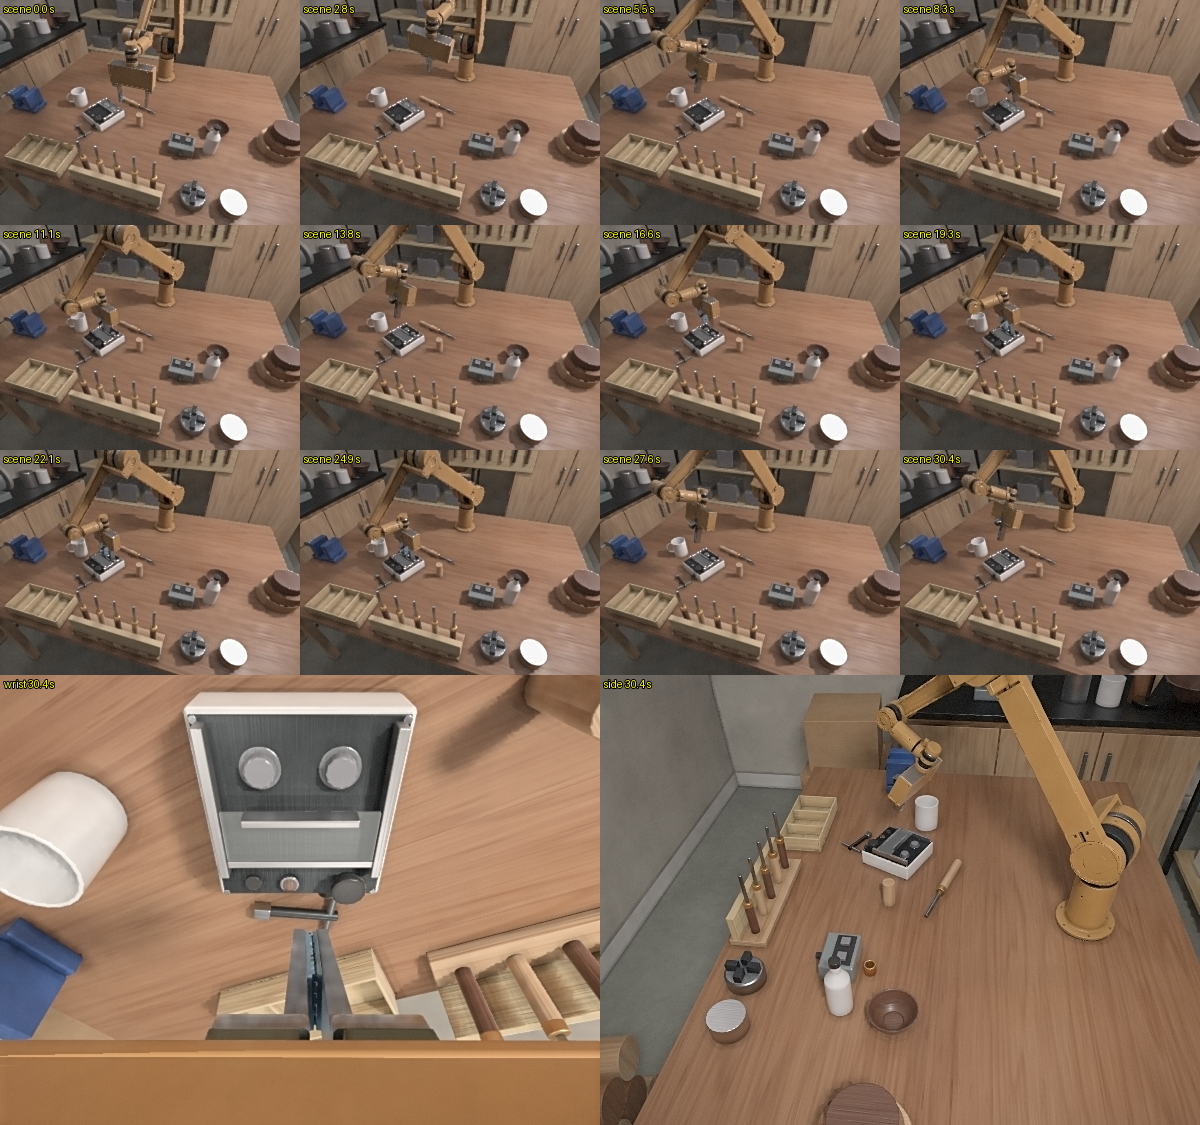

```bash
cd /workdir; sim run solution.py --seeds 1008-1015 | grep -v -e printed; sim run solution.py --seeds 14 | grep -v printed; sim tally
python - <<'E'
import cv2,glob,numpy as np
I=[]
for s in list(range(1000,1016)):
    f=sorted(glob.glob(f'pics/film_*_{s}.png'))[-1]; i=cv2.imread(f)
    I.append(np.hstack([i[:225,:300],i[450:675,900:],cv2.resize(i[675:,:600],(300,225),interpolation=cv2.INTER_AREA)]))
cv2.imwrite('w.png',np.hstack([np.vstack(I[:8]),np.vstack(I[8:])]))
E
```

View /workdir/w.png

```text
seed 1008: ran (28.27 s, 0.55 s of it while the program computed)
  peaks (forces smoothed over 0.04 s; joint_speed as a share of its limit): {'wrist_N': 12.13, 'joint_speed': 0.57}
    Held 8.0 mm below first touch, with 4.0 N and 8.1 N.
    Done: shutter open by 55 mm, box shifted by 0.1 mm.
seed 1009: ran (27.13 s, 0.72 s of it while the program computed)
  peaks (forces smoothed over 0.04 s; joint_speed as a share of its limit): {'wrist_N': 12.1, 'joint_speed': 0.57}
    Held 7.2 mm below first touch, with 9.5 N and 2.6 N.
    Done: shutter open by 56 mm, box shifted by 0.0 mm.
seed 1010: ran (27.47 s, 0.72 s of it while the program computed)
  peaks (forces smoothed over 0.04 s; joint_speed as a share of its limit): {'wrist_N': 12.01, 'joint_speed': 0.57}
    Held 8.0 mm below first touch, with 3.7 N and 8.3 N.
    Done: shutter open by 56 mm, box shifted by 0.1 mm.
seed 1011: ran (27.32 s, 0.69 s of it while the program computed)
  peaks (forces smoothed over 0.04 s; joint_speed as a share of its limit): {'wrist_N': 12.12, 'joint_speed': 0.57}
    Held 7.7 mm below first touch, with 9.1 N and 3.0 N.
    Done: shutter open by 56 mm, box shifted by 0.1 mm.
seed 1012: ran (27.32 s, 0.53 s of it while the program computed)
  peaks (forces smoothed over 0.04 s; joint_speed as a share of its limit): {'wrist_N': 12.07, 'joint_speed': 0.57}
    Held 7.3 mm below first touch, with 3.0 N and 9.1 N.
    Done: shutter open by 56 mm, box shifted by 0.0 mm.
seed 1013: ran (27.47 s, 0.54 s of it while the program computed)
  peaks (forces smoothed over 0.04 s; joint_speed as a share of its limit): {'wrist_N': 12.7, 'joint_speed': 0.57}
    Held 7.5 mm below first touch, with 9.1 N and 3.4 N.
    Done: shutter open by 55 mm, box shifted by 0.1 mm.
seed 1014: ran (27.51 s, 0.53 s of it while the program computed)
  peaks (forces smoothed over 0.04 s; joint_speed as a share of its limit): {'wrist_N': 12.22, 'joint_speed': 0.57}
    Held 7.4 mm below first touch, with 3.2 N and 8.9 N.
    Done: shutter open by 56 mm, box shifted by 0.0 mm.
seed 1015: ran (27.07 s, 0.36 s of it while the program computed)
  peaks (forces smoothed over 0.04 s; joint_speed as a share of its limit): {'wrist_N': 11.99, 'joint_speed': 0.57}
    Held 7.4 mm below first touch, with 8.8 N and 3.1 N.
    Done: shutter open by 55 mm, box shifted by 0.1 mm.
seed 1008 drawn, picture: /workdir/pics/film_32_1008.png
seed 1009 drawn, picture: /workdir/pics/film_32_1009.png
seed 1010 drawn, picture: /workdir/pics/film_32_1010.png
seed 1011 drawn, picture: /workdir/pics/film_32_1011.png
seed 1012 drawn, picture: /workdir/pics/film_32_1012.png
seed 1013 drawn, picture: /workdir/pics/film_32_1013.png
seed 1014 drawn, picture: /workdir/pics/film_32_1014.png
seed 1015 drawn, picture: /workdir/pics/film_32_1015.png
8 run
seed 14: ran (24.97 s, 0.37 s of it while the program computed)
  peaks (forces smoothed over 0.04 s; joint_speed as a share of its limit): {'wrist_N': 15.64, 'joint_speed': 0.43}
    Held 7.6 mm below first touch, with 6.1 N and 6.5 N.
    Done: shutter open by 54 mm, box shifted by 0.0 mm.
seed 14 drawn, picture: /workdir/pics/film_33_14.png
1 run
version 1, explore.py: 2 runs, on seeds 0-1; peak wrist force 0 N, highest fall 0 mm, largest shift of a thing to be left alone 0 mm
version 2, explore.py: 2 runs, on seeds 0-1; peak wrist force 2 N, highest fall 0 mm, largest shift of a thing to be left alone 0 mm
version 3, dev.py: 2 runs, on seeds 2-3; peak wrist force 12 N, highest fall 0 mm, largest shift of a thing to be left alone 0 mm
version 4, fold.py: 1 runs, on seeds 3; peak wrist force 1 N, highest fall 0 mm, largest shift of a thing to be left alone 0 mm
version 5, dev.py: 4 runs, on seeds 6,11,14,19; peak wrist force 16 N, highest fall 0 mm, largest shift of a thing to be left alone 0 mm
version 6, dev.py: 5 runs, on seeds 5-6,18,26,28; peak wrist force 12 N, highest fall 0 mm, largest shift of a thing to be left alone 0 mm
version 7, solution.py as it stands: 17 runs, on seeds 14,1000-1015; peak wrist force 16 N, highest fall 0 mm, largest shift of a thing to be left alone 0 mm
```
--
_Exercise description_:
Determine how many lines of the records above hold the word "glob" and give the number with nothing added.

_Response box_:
2